There’s one in every crowd. :shrug:

Mine is:

“How great Thou art” as a curiosa i must say that this song was acctually written here in my lovely country of Sweden back in 1885


I like the old gospel songs, such as Wade in the Water, Joshua Fit the Battle of Jericho, Go Tell it on the Mountain, Ezekiel Saw the Wheels A Rollin’, Dem Bones, Swing Low, Sweet Chariot. I don’t know if they are considered hymns but they sure are fun to listen to.

Too many to mention! I have a couple of CDs of Southern Gospel hymns, that is as much a style of singing as content for those who may not know. I also am an ardent bluegrass fan and that genre is loaded with religiously related lyrics, one of my all time favorites for the benefit of our Southern friends is the Wreck on the Highway, a couple of verses:

I didn’t hear nobody pray, dear brother
I didn’t hear nobody pray
I heard the crash on the highway
But, I didn’t hear nobody pray.

Their soul has been called by the Master
They died in a crash on the way
And I heard the groans of the dying
But, I didn’t hear nobody pray.

I once heard E. Power Biggs’ version once. Whoh.

What a great name for a musician who plays such a powerful instrument.

Be Thou My Vision is a very beautiful hymn–sung in the Episcopal Church, 1982 Hymnal. Bringing in the Sheaves is a classic old fashioned Protestant hymn. Abide with Me was sung at both my grandmother’s and my mom’s funerals–both were Catholic, but the hymn definitely has Protestant roots. And then there’s Shall We Gather at the River–which my mother forbade me from singing at her funeral! She said that was too fundamentalist Protestant for her. :blush:

How great thou art was sung at mass last week. Love that one. And…
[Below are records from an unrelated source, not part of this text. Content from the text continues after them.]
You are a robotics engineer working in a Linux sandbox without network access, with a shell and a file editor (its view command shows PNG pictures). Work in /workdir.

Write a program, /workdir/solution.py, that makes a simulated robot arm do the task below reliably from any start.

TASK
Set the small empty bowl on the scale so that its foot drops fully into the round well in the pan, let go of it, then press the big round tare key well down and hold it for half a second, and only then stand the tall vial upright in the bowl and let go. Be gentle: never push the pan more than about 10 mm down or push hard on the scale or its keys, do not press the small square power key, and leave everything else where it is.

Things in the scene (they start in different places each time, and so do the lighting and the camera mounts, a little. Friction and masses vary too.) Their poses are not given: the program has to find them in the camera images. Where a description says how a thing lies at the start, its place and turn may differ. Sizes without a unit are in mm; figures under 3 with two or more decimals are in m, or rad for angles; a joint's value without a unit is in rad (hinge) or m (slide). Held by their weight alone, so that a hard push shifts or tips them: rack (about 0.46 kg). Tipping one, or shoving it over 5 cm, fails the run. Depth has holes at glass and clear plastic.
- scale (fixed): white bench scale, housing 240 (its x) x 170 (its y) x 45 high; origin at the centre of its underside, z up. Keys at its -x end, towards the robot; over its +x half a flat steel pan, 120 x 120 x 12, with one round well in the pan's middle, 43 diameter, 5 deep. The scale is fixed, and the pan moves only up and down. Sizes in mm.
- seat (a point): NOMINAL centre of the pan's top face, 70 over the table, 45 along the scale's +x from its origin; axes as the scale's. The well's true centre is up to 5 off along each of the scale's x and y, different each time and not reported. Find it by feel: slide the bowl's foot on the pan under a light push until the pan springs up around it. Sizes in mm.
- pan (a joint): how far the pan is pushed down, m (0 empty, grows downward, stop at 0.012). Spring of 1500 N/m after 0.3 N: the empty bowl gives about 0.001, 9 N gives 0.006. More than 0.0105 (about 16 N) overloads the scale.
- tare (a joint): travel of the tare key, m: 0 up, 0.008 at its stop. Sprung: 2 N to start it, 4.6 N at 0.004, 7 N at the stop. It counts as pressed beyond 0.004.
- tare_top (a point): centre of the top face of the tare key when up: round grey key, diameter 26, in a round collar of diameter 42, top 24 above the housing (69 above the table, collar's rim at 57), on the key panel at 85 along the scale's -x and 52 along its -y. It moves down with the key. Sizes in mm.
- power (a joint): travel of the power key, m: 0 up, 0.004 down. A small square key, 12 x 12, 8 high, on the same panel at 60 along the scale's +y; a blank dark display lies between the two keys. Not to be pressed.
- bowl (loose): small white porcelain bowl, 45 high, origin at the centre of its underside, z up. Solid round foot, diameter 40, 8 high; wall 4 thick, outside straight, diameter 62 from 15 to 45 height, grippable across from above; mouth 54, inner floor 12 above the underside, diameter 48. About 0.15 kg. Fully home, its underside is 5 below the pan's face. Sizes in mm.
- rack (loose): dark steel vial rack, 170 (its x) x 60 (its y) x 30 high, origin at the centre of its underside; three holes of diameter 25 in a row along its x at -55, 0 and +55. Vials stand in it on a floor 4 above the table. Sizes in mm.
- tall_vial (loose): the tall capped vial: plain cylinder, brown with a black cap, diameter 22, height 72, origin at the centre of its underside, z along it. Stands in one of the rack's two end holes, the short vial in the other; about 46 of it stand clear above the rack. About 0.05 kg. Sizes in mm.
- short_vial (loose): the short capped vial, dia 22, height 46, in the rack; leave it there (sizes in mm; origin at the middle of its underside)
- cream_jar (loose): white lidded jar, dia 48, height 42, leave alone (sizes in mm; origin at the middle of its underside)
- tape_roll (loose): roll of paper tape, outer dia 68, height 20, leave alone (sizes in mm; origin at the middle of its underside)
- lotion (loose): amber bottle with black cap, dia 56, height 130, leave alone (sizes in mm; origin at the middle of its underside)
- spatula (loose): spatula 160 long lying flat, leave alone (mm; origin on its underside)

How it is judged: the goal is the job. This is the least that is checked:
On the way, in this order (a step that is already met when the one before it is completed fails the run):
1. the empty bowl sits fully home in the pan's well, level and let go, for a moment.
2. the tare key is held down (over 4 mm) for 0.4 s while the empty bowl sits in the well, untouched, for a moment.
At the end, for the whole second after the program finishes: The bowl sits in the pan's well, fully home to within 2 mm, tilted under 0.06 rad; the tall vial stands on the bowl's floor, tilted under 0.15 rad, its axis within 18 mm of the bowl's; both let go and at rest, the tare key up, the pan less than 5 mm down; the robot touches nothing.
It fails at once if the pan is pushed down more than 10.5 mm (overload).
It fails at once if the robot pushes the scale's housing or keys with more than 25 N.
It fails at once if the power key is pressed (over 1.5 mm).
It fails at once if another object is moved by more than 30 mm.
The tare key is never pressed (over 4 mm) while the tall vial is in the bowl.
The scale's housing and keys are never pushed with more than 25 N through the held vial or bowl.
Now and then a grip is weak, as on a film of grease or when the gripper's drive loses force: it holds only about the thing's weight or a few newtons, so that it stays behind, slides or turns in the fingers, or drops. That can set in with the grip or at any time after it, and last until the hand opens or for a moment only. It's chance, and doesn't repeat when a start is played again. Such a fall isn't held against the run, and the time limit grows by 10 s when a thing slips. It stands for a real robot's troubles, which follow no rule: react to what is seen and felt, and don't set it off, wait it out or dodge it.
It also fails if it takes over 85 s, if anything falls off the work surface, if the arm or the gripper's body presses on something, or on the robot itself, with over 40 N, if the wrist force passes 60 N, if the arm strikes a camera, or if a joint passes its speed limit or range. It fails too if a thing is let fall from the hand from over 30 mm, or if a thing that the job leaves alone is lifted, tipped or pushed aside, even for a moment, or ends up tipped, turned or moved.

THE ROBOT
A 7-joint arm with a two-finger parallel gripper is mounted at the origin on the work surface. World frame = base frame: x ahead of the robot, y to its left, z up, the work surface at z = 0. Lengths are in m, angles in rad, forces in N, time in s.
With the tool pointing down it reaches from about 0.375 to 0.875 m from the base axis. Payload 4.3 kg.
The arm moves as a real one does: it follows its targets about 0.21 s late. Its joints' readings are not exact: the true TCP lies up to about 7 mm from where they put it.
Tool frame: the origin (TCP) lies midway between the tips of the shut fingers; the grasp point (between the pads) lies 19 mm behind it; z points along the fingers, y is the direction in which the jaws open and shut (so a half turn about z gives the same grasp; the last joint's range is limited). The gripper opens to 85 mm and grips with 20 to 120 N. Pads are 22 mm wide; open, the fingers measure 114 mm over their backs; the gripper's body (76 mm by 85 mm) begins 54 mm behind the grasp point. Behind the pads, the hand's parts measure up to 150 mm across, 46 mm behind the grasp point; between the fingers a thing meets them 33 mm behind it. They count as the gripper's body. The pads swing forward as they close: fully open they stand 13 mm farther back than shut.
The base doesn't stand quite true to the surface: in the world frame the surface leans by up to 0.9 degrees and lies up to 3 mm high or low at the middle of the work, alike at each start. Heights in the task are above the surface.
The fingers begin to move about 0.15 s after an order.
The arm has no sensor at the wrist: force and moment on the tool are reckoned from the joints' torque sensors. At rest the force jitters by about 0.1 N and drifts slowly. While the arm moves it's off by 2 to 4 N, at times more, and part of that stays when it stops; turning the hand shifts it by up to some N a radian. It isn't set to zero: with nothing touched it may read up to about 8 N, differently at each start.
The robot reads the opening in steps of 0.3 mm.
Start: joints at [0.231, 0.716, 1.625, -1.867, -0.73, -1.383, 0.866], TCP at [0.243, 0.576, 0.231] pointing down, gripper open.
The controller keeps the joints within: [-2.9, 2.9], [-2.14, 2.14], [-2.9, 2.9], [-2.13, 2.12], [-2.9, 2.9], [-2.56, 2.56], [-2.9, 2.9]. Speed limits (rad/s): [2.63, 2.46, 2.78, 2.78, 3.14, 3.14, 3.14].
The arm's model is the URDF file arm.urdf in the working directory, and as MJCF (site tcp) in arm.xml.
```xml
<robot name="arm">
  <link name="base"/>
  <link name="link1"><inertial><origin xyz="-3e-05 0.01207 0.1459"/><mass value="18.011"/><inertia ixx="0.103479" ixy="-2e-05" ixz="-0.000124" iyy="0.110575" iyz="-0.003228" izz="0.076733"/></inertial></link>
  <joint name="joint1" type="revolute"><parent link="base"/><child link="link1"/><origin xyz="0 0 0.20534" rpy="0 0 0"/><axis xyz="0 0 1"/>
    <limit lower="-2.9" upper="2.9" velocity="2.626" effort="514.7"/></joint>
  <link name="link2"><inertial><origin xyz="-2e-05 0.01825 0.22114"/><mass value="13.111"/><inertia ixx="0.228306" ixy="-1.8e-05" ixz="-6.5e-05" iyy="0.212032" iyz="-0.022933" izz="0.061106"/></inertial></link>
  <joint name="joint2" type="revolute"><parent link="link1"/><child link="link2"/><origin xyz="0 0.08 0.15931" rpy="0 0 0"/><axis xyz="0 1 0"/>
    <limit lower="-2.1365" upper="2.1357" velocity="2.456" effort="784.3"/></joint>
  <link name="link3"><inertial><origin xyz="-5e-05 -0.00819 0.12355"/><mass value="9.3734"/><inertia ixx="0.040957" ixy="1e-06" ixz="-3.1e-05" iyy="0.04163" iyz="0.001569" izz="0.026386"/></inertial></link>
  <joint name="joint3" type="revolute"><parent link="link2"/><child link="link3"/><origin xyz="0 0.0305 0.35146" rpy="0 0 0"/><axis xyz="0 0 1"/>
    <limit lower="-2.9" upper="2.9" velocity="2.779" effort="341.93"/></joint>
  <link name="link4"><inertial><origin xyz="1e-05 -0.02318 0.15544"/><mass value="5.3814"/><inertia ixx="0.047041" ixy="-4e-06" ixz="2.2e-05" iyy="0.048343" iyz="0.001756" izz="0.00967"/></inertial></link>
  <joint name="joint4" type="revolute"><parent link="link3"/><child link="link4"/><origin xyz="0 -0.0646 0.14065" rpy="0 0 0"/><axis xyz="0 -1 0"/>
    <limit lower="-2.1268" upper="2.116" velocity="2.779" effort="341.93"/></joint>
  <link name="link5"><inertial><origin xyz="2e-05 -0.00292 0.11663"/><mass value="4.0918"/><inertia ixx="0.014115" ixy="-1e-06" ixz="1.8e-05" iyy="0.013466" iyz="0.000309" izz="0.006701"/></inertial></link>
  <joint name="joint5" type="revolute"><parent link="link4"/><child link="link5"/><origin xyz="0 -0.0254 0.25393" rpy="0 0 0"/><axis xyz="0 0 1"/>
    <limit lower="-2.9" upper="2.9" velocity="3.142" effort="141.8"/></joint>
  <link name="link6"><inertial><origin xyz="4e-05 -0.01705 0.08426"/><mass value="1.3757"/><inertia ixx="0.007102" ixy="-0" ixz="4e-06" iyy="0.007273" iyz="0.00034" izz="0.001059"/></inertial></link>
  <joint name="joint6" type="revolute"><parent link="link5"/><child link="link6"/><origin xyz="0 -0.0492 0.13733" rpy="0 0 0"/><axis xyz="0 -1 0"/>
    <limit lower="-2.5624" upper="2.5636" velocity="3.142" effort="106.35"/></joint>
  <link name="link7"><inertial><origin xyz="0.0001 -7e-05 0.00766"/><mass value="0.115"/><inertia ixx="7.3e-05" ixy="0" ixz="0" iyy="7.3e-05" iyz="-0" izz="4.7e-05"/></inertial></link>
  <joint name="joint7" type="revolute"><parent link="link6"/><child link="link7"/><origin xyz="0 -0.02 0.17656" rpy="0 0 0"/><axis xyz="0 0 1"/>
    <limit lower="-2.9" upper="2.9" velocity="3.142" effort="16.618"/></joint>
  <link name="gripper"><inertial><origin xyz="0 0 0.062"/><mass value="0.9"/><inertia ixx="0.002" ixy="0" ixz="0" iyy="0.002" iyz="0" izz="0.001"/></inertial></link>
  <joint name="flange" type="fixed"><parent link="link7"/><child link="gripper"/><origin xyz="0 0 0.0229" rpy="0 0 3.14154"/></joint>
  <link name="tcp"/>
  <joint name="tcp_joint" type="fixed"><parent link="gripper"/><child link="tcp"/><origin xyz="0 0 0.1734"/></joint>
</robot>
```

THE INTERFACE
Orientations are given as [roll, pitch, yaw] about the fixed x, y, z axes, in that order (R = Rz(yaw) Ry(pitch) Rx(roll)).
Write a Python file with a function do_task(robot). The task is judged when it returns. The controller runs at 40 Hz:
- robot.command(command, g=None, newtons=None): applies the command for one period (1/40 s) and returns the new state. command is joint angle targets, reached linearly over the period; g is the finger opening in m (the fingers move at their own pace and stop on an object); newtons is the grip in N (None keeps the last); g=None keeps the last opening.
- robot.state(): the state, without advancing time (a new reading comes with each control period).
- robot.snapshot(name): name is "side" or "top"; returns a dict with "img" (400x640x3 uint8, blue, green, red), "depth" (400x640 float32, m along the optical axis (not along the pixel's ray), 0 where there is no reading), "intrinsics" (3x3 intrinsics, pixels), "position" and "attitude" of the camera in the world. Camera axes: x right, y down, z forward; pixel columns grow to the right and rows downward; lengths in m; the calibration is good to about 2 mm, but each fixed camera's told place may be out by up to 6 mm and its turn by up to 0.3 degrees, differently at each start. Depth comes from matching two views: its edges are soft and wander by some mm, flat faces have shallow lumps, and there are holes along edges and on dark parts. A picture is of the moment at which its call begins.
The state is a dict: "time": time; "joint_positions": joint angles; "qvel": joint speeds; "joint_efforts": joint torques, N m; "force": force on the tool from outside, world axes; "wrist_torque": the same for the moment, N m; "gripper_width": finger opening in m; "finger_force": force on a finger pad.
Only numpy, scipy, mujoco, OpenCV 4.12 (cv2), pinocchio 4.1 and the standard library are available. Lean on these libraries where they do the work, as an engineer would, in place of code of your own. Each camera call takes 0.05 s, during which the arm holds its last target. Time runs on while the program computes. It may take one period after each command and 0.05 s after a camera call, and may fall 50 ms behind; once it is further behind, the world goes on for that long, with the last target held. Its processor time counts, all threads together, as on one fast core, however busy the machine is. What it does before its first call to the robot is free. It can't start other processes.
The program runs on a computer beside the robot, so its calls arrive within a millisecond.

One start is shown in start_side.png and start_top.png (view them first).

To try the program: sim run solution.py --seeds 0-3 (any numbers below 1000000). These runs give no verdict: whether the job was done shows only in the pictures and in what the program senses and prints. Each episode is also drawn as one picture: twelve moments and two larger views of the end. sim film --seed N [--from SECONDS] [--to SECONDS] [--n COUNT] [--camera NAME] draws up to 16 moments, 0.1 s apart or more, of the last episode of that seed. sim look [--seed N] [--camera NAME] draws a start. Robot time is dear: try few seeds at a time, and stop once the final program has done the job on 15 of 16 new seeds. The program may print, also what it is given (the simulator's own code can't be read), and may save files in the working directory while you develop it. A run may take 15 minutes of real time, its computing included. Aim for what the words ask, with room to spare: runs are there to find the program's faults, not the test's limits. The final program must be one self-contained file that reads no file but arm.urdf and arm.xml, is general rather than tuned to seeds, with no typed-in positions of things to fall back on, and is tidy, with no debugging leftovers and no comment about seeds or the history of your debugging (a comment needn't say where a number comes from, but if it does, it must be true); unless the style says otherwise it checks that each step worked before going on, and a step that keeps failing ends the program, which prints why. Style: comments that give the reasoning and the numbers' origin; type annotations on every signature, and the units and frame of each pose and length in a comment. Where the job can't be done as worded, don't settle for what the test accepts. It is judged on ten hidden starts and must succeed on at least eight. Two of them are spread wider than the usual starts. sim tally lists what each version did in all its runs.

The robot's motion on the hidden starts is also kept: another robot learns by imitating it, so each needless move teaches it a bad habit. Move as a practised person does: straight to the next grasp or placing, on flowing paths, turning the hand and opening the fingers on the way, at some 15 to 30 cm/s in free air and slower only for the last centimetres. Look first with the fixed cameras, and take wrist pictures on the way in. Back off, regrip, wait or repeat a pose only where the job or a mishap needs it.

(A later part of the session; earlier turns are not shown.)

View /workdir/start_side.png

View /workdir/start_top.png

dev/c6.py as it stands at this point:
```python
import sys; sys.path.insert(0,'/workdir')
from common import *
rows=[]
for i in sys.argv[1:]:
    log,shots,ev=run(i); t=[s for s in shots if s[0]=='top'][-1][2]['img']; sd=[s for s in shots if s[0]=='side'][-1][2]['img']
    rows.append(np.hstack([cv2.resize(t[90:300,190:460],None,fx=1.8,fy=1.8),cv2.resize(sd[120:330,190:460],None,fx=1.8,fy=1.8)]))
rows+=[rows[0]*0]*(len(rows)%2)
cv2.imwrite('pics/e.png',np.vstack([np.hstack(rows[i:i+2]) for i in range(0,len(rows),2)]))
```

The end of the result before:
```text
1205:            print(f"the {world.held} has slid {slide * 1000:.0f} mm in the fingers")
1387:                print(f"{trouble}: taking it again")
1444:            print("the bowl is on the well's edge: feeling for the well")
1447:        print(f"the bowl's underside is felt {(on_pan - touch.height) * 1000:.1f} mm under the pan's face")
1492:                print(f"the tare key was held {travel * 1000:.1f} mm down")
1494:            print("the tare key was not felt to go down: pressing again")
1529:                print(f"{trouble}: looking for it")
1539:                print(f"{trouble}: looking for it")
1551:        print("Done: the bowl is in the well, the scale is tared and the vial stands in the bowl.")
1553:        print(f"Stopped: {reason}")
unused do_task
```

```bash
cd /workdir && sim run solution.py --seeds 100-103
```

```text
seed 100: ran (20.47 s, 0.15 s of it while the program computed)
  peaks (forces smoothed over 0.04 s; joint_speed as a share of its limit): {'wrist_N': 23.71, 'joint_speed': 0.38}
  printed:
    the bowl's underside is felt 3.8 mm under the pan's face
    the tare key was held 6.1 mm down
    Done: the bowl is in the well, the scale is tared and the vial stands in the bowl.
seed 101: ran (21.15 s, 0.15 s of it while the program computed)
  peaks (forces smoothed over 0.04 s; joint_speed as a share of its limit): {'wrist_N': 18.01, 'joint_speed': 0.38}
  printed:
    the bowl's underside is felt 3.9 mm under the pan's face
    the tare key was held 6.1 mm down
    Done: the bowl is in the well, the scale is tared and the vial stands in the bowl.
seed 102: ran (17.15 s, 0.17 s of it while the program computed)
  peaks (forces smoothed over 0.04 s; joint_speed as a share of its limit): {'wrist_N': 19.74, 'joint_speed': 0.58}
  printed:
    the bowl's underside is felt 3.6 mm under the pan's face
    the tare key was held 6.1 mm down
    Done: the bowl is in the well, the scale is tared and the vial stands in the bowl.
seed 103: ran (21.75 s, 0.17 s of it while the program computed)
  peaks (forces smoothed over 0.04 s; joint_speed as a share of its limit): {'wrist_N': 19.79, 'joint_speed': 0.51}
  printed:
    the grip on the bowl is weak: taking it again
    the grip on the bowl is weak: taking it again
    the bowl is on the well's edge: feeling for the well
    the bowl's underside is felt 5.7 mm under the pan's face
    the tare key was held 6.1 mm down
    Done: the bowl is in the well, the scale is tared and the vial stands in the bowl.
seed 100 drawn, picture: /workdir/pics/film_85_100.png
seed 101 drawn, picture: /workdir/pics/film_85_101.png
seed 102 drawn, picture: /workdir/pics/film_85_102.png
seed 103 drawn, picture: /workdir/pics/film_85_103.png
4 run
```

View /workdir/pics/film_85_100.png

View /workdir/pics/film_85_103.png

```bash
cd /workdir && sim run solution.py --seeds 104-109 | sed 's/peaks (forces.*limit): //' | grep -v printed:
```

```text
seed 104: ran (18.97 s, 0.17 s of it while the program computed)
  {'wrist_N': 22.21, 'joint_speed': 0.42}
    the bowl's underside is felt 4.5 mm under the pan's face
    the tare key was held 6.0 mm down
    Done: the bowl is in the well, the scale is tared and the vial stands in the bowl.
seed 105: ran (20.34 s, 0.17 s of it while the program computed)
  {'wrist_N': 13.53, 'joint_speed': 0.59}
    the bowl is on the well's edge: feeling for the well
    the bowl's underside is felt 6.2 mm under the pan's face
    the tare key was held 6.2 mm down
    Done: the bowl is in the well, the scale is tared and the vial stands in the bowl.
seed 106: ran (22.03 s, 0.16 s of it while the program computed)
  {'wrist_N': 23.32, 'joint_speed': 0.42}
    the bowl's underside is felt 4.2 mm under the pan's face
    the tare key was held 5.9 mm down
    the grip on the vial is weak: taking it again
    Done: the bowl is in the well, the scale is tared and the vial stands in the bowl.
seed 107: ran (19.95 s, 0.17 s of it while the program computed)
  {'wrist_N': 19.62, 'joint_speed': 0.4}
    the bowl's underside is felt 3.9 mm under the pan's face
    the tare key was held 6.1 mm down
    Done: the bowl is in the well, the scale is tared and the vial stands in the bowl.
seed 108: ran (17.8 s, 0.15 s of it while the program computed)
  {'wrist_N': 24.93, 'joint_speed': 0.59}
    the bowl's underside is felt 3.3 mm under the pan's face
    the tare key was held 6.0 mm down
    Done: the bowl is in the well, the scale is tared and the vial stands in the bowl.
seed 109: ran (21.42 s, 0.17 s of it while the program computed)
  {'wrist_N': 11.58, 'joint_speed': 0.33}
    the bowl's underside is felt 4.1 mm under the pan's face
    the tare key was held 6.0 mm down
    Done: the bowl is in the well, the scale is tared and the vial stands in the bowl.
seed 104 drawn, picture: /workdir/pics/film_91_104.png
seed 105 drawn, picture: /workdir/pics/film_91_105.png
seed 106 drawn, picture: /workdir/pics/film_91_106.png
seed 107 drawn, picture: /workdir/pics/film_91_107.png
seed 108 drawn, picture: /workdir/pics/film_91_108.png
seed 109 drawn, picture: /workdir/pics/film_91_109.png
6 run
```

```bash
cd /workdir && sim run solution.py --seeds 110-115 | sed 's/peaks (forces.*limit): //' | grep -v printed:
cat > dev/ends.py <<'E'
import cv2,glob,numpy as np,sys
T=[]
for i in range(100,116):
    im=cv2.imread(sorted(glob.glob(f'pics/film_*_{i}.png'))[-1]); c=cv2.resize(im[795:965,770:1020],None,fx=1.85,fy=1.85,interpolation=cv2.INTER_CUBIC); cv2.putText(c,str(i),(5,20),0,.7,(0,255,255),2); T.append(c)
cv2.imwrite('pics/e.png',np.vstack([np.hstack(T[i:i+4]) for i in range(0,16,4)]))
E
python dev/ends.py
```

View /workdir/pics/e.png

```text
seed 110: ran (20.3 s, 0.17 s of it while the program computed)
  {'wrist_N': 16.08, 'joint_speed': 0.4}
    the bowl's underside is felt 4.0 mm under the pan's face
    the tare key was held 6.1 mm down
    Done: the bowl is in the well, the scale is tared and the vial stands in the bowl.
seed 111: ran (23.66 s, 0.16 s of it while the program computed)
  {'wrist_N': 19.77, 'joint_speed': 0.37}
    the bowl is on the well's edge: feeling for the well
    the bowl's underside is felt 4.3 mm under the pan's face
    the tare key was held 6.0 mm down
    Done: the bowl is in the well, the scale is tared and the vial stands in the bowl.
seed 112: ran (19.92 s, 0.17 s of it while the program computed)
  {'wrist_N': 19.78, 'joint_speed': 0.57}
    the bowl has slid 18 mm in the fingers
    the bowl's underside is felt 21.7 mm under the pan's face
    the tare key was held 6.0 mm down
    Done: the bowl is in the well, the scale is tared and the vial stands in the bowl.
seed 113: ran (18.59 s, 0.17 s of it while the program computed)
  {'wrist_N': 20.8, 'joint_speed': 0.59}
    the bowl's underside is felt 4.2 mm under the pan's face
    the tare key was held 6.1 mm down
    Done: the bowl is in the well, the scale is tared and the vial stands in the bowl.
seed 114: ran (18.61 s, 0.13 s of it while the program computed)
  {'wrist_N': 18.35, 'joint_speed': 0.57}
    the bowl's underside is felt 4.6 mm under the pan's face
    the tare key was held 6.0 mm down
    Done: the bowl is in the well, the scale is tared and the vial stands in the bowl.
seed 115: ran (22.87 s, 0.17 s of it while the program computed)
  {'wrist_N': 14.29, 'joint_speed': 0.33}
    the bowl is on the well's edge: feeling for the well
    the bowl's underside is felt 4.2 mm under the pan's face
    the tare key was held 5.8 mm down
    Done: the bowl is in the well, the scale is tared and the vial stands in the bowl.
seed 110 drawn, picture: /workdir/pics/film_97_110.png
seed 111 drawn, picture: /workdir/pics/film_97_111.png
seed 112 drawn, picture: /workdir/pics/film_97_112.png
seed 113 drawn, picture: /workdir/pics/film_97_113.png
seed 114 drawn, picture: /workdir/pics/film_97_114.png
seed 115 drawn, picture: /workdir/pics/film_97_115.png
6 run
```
Just a closer walk with thee
Eternal father, strong to save
Nearer my god to thee
Just as I am

Grew up baptist and we did have great music. I’m sure there are tons I’m forgetting.

One what? Protestant, or Christian? Or did I misunderstand you? Thanks for any help.

That’s been my fabvorite hymn for years. I’ve been moved to tears by it several times. There’s nothing like hearing a chorus sing it accompanied by a pipe organ. Absolutely beautiful. I doubt I’ll ever hear it sung in mass considering who wrote it, but I don’t think there’s anything in the lyrics that is at odds with Catholic teaching.

There are many hymns that my old presbyterian and baptist churches used to sing that I have seen in the hymnal at my Catholic church. It’s kind of hard to tell which are Catholic and which are Protestant at this point!

Actually, I heard it at mass a few months ago. However, I noticed that some of the words had been changed. I can’t think of what would have been so objectionable about the original version.